Белая испытывала страсть к введению на кафедре новых специальностей, под которые можно было выбить дополнительные места и финансирование. Последней её инновацией стали "финансы и кредит". Новые специальности, однако, влекли за собой и новые дисциплины, по которым, разумеется, никогда не было учебников, поскольку до самого конца не было понятно, кто их будет читать, и некому было составлять заявку на приобретение учебных пособий. Преподаватели выли на луну от неуёмной энергии своей начальницы. Особенно не везло экономике. Белая, хоть и писала по ней диссертацию, знала только азы, и то в обнимку с пособием (злые языки утверждали, что на первой предзащите она знатно осрамилась, перепутав в какой-то формуле числитель со знаменателем). Поэтому всё, что выходило за рамки её понимания, она поручала читать Кирееву, который считался специалистом в любой заковыристой белиберде.
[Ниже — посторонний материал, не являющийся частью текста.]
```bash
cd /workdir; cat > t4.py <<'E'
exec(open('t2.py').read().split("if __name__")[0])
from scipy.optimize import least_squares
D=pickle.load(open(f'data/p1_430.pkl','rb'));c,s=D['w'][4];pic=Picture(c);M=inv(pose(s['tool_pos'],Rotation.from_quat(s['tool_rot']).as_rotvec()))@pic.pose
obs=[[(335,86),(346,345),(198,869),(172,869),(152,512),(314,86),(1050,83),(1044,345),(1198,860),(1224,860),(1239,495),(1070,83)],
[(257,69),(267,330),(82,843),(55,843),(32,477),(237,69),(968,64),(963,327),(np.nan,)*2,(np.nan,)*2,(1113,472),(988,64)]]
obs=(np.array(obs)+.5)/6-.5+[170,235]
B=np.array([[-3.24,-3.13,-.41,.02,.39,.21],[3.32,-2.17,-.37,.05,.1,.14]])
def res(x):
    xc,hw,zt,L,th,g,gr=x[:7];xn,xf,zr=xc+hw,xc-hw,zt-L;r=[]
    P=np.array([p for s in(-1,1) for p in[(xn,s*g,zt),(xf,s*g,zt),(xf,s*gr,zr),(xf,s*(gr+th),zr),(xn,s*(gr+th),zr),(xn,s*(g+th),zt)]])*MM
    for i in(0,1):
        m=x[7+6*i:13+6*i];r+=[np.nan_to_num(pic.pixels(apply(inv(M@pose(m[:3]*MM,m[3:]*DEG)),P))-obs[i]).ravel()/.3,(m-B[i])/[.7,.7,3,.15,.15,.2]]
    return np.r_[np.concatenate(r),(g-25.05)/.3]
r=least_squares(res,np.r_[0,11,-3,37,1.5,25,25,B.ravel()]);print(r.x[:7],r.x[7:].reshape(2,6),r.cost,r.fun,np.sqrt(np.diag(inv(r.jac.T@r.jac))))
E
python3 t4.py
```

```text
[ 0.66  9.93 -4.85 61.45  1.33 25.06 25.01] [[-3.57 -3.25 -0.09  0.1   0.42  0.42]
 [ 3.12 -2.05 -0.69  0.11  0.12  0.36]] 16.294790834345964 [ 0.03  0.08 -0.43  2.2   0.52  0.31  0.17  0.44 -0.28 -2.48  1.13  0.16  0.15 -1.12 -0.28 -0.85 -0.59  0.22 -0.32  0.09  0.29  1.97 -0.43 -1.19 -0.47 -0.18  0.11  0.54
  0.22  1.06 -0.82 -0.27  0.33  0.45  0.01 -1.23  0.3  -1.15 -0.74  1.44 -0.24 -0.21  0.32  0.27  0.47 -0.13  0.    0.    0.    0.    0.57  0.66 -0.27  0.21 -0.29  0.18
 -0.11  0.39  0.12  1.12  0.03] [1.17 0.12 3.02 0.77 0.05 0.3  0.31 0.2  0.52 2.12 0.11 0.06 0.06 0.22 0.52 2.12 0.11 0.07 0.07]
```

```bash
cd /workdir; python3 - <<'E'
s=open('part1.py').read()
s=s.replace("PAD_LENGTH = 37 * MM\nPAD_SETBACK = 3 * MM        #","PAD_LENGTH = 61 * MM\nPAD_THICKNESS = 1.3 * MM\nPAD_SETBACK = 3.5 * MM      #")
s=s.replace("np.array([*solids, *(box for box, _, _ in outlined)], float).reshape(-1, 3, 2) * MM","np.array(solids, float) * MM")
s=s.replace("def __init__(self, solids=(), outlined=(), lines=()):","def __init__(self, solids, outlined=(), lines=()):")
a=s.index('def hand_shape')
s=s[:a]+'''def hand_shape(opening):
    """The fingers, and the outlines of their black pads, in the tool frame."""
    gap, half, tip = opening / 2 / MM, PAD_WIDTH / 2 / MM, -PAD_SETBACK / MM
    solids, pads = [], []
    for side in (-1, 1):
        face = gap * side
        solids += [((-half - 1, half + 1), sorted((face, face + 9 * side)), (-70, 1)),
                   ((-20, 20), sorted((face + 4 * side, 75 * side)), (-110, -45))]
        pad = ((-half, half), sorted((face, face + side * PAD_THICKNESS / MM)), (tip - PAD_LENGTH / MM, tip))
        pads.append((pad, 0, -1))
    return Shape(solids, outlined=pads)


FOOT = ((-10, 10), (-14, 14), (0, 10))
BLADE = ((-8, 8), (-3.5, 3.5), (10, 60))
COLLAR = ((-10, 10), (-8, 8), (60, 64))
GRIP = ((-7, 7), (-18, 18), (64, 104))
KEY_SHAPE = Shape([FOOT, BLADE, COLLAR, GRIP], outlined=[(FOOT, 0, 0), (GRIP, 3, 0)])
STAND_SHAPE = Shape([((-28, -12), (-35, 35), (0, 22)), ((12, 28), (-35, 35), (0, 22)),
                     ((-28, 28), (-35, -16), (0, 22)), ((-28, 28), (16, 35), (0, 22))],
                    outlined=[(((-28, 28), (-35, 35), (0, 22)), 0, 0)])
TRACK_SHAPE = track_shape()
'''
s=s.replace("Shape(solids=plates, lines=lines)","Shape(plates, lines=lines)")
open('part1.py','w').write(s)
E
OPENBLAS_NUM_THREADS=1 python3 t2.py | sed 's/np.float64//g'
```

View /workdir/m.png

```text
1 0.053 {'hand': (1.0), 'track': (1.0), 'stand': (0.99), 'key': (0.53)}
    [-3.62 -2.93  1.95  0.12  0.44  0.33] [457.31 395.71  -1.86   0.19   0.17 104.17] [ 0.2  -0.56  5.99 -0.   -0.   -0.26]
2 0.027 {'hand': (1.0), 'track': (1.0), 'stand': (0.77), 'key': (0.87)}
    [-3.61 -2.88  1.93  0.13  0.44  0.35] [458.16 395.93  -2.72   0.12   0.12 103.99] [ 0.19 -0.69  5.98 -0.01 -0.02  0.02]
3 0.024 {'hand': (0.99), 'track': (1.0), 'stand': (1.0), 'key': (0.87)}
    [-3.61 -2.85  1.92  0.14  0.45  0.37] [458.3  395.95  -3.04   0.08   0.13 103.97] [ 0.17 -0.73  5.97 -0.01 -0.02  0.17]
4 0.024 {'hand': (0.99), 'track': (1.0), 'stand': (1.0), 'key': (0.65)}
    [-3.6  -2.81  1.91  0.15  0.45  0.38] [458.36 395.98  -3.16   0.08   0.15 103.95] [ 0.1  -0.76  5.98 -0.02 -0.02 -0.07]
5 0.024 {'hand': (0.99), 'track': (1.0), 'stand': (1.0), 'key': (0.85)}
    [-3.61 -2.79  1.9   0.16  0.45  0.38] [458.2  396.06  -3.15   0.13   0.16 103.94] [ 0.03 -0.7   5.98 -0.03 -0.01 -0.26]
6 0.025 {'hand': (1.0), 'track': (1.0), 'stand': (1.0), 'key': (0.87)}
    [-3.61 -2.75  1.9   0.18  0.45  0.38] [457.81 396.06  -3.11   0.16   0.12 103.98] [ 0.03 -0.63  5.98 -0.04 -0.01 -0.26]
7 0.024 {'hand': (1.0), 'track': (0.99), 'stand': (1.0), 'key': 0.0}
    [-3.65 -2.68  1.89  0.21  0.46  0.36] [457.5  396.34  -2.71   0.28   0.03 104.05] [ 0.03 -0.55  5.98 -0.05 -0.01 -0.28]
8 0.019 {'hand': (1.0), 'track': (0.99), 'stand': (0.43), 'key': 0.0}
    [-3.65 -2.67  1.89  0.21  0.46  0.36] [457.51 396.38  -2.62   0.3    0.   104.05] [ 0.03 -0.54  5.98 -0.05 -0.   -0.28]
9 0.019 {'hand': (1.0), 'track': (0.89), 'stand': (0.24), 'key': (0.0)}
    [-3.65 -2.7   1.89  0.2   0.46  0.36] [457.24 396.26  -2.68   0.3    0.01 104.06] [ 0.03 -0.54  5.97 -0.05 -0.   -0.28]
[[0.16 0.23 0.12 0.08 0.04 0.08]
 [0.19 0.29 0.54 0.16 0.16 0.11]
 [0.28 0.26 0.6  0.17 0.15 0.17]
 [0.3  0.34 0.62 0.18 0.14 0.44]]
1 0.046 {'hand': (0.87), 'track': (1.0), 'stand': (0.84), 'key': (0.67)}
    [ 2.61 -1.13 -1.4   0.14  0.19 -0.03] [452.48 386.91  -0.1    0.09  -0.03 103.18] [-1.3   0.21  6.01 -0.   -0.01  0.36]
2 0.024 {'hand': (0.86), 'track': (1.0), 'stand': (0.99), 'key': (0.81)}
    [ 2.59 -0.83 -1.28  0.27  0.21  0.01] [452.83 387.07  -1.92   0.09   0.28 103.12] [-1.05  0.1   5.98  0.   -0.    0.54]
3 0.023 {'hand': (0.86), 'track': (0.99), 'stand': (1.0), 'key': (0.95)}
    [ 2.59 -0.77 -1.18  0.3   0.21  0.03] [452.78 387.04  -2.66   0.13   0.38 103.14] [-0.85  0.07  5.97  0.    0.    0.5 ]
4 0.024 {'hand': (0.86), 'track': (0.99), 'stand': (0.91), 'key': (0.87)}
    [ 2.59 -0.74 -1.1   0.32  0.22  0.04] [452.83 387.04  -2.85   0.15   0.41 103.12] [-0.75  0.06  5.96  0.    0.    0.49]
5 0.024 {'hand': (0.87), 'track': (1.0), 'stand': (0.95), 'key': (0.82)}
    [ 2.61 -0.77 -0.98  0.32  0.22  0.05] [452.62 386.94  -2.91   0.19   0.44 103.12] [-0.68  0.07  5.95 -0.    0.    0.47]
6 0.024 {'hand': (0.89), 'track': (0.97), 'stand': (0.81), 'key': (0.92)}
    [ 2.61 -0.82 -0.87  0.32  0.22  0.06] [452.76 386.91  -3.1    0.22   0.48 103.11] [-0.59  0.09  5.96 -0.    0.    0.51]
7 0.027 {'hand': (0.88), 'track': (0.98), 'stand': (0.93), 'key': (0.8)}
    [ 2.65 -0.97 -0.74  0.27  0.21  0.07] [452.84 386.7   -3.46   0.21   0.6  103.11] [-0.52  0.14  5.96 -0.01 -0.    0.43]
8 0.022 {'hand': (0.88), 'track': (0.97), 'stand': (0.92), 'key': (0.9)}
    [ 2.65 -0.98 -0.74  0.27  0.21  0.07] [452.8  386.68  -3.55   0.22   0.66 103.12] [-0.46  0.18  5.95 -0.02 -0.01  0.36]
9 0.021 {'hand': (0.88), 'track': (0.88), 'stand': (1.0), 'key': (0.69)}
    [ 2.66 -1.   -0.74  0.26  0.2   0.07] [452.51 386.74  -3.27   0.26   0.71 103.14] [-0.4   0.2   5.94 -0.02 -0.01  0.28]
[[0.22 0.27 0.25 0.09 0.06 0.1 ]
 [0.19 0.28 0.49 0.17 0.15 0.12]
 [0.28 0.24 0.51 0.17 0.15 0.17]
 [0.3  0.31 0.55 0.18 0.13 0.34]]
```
Киреев не обманывал её ожиданий - составлял курс лекций, отталкиваясь от здравого смысла и того, что удавалось нарыть в интернете. Половина читаемых им предметов оставалась загадкой для него самого - например, "экономика домашнего хозяйства" или "предметно-ориентированные экономические информационные системы". Но студенты прилежно внимали любым его откровениям, не просекая подвоха. Таким образом, Киреев и его коллеги пахали как лошади без перерывов на обед, а кафедра экономики и социально-гуманитарных дисциплин стабильно поставляла институту денежку.
– Что это хоть такое - сетевая экономика?
– спросил Киреев.
Белая вновь одарила его очаровательной улыбкой.
– Анатолий Сергеевич, вы же - экономист. Разберётесь.
"Наверно, всякие там платежи в интернете и прочие форексы", - подумал Киреев, выходя из кабинета заведующей.
На кафедре Джибраев огорошил его заявлением:
– Анатолий Сергеевич, научный руководитель требует больше литературы на иностранных языках. Что делать - ума не приложу.
– Фрейдун Юханович, - медленно сказал Киреев.
– Я посмотрел вашу работу. Там дел невпроворот. Да ещё литература. Меньше, чем за сорок тысяч, не возьмусь.
Джибраев испуганно взмахнул чёрными ресницами.
– Но мы же с вами договорились...
– Тогда я ещё не читал вашей диссертации, - отрезал Киреев.
Сын знойной Месопотамии развёл руками.
– Вы же знаете моё положение...
– А вы войдите в моё, - резко ответил Киреев.
– У меня и так обязанностей выше крыши.
– А разве Шрёдер не обещала вас разгрузить?
– подал голос Вареникин.
– Шрёдер обещала, а Белая накидала новых.
Вареникин усмехнулся.
– Для вас это неожиданность, Толя? Пора уже понять, что наше начальство - как тот чукча, который бросает кирпичи в воду. Кирпичи - это обязанности. Погружаясь на дно, они достаются тем, кто ниже всех в институтской иерархии. А чукча удивляется, почему кирпичи прямоугольные, а круги круглые.
Киреев сел за свой стол и вздохнул.
– Что поделать? Не получается у меня отстраниться.
– А вы попробуйте, - посоветовал Вареникин, покручивая ницшеанские усы.
– Всё лучше, чем сообщать мирозданию очевидные вещи.
– Иногда, - тихо промолвил Киреев, - нужно говорить очевидные вещи, чтобы они продолжали быть очевидными.
– Прекрасно сказано. Вот эту фразу и выбьют на вашей надгробной плите.
Киреев отмахнулся.
– Вам бы, Александр Михайлович, всё шутить. Скажите лучше, как там с нашим творческим коллективом?
– Всё готово. Надо только оформить по образцам.
– А у вас, Фрейдун Юханович?
– просил Киреев.
Но борец за права армян пребывал в ступоре, оглушённый суммой, которую ему озвучил коллега. Кирееву пришлось ещё раз окликнуть его, чтобы тот пришёл в себя.